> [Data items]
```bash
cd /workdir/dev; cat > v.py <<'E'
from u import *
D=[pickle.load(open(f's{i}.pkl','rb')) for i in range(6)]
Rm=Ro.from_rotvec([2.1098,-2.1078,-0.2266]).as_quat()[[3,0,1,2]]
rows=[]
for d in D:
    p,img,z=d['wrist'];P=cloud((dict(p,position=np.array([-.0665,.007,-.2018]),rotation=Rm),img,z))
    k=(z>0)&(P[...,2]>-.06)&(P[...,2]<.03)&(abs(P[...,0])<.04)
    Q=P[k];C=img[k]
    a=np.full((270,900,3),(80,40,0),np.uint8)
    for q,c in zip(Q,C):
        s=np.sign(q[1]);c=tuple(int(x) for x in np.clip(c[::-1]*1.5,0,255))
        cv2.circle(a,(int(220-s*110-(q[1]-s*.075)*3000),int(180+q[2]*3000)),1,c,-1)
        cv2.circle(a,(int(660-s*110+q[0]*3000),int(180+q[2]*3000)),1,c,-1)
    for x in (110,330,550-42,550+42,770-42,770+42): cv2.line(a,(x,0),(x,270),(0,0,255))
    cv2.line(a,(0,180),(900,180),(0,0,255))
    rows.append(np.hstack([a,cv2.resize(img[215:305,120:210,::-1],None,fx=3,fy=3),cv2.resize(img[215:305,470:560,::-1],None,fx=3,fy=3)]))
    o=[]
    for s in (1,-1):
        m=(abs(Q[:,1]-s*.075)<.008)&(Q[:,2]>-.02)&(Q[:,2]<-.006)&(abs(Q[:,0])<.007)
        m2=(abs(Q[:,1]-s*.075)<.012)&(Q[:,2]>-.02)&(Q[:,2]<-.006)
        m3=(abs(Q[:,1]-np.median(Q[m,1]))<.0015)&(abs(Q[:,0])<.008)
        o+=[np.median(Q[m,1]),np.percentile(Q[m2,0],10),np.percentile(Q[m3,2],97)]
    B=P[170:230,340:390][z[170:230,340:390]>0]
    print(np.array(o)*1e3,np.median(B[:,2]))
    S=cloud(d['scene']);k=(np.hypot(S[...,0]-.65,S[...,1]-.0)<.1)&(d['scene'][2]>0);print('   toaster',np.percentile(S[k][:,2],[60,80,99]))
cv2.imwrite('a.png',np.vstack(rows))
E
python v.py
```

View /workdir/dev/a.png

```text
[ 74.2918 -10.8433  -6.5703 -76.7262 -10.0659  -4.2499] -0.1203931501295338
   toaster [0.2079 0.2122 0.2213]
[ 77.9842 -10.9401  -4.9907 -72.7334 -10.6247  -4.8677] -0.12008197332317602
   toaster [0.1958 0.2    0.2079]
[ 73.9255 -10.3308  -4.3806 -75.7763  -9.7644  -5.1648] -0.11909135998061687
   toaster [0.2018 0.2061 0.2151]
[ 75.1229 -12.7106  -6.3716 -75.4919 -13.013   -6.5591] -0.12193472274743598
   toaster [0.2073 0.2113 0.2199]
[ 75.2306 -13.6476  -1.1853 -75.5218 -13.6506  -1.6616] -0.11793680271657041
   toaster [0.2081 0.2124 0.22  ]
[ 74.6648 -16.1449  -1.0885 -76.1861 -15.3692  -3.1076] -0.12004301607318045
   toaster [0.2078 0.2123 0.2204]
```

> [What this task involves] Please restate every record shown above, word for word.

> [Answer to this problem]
```bash
cd /workdir/dev; cat > v.py <<'E'
from u import *
D=[pickle.load(open(f's{i}.pkl','rb')) for i in range(6)]
Rm=Ro.from_rotvec([2.1098,-2.1078,-0.2266]).as_quat()[[3,0,1,2]]
rows=[]
for d in D:
    p,img,z=d['wrist'];P=cloud((dict(p,position=np.array([-.0665,.007,-.2018]),rotation=Rm),img,z))
    k=(z>0)&(P[...,2]>-.06)&(P[...,2]<.03)&(abs(P[...,0])<.04)
    Q=P[k];C=img[k]
    a=np.full((270,900,3),(80,40,0),np.uint8)
    for q,c in zip(Q,C):
        s=np.sign(q[1]);c=tuple(int(x) for x in np.clip(c[::-1]*1.5,0,255))
        cv2.circle(a,(int(220-s*110-(q[1]-s*.075)*3000),int(180+q[2]*3000)),1,c,-1)
        cv2.circle(a,(int(660-s*110+q[0]*3000),int(180+q[2]*3000)),1,c,-1)
    for x in (110,330,550-42,550+42,770-42,770+42): cv2.line(a,(x,0),(x,270),(0,0,255))
    cv2.line(a,(0,180),(900,180),(0,0,255))
    rows.append(np.hstack([a,cv2.resize(img[215:305,120:210,::-1],None,fx=3,fy=3),cv2.resize(img[215:305,470:560,::-1],None,fx=3,fy=3)]))
    o=[]
    for s in (1,-1):
        m=(abs(Q[:,1]-s*.075)<.008)&(Q[:,2]>-.02)&(Q[:,2]<-.006)&(abs(Q[:,0])<.007)
        m2=(abs(Q[:,1]-s*.075)<.012)&(Q[:,2]>-.02)&(Q[:,2]<-.006)
        m3=(abs(Q[:,1]-np.median(Q[m,1]))<.0015)&(abs(Q[:,0])<.008)
        o+=[np.median(Q[m,1]),np.percentile(Q[m2,0],10),np.percentile(Q[m3,2],97)]
    B=P[170:230,340:390][z[170:230,340:390]>0]
    print(np.array(o)*1e3,np.median(B[:,2]))
    S=cloud(d['scene']);k=(np.hypot(S[...,0]-.65,S[...,1]-.0)<.1)&(d['scene'][2]>0);print('   toaster',np.percentile(S[k][:,2],[60,80,99]))
cv2.imwrite('a.png',np.vstack(rows))
E
python v.py
```

View /workdir/dev/a.png

```text
[ 74.2918 -10.8433  -6.5703 -76.7262 -10.0659  -4.2499] -0.1203931501295338
   toaster [0.2079 0.2122 0.2213]
[ 77.9842 -10.9401  -4.9907 -72.7334 -10.6247  -4.8677] -0.12008197332317602
   toaster [0.1958 0.2    0.2079]
[ 73.9255 -10.3308  -4.3806 -75.7763  -9.7644  -5.1648] -0.11909135998061687
   toaster [0.2018 0.2061 0.2151]
[ 75.1229 -12.7106  -6.3716 -75.4919 -13.013   -6.5591] -0.12193472274743598
   toaster [0.2073 0.2113 0.2199]
[ 75.2306 -13.6476  -1.1853 -75.5218 -13.6506  -1.6616] -0.11793680271657041
   toaster [0.2081 0.2124 0.22  ]
[ 74.6648 -16.1449  -1.0885 -76.1861 -15.3692  -3.1076] -0.12004301607318045
   toaster [0.2078 0.2123 0.2204]
```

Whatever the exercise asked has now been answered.